ENCARNA MORÍN -.
Era una niña de cuatro o cinco años, con dos largas trenzas y una rebeca roja, cuando me aventuré a cruzar la huerta que separaba nuestra casa de la escuela. Siempre despertó mi curiosidad aquella escuela de niñas a la que asistí antes de tener la edad precisa. Al llegar hasta allí fui amablemente acogida por todas ellas y por la maestra, así que me quedé un buen rato. Incluso me buscaron un espacio en uno de aquellos singulares bancos de madera.
Me coloqué con ellas en la fila de la leche, a la hora del recreo. Eran los excedentes de Plan Marsall que llegaban, por entonces, a nuestras escuelas y pueblos. Hoy le llamaríamos “ayuda humanitaria”. Había venido desde los Estados Unidos a la Europa desolada, y de rebote a la España franquista hambrienta y maltrecha, no obstante ya estábamos entrando en los años sesenta.
Mi madre me buscaba angustiada, temiendo lo peor: que me hubiera caído en el aljibe, que por casualidad quedó abierto. Se llevaron un buen susto en casa, aunque yo desde mi inconsciencia de niña no fuera capaz de prever que debía avisar. Era un espacio de absoluta libertad donde jugaba bajo una higuera o saltaba por la huerta sin peligro alguno.
Aprendí a leer mucho antes que el resto de las niñas de mi edad porque la maestra me propuso volver cuando quisiera. Me sumé a la vida de la escuela sin miedos, sin horarios y sin traumas. Tuve por entonces un trato preferente al ser la benjamina y la invitada, lo cual vino a servirme en el futuro para ayudarme a crecer con un poco más de seguridad. Fui tratada con respeto. Aprendí a leer y leí muchos cuentos. Ahí se salvó mi vida, en ellos encontré los espacios necesarios para desatar la fantasía y para viajar por el mundo sin moverme de la isla.
No me había caído por el brocal del aljibe, obviamente. En lugar de eso aprendí el camino hacia la escuela, que aún hoy emprendo bien temprano cada día aunque con una ruta muy distinta. Quizá por emular a doña Melitona soy maestra. La evoco con cariño porque era íntegra y serena. Me enseñó a amar los libros, abriéndome una puerta hacia la libertad.
Mi abuela cortaba sus mejores rosas y yo se las llevaba a la maestra. Ella las colocaba en su mesa, en un jarrón de porcelana, y el característico olor del aula se suavizaba con el aroma de las rosas. Fuera de ahí, nadie pudo tener en un jarrón las flores de mi abuela. Se quedaban en la planta hasta que terminaban su ciclo.
Recuerdo que limpiaba el polvo de la casa cuando me encomendaban esa tarea. Y siempre creí que andaba moviendo muertos de un lado para otro. “Eres polvo y en polvo te convertirás”, le escuché una vez al cura, y lo apliqué de forma literal. Desempolvaba sillas, mesillas de noche y mesas, con un trapo, pensando que de muertos se trataba. La ventaja fue que me acostumbré a convivir con ellos en mi fantasía de niña. Actualmente desde mi realidad adulta, les recuerdo con cariño, les pongo una velita y me comunico con mis ancestros de corazón a corazón.
Me tocó vivir muchas ausencias. Nuestras vidas andaban plagadas de ellas. Las mías propias y la de mis abuelos. Pasé mi primera vida con mi abuela. En realidad le debía prestar compañía, pero era ella quien cuidaba de mí. Ni bien puse los pies en el suelo, oía hablar de gentes que no estaban, que eran mi familia, pero que nunca habría de verles porque estaban fuera o porque habían muerto.

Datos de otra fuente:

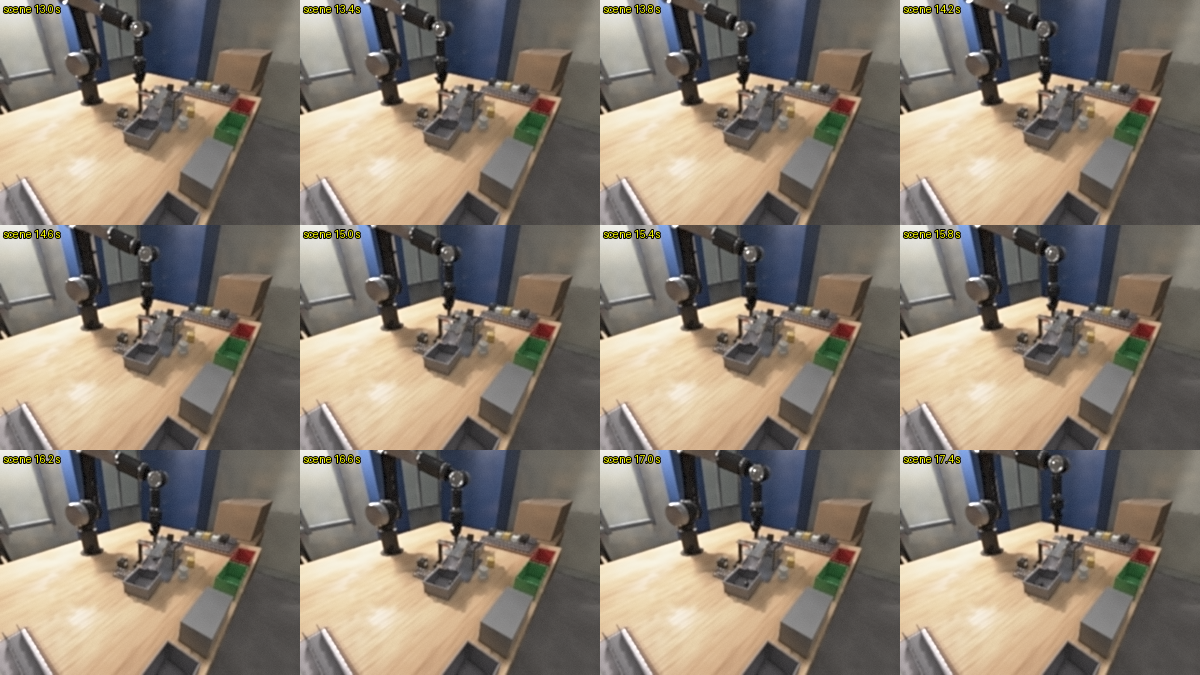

Por aquel entonces ocurrió el incidente del hombre que me manoseó y que no tengo ganas de volver a recordar, pero que me cambió la vida. A mis seis años todo era un lío para mí entre los cuentos de castillos encantados, donde imperaba la magia y la parte de la realidad que me generaba desconfianza.
Pasábamos los veranos en la playa. La abuela conocía bien el ciclo de las mareas, sabía cuando tocaba luna llena, entonces el mar bajaba mucho, así que era buen tiempo para el marisco que guardábamos en botellas con ajos y vinagre, previamente cocinados, y que aguantarían parte del invierno. Nos despertábamos con el rumor de las olas susurrando en los oídos. La música más melodiosa que conozco.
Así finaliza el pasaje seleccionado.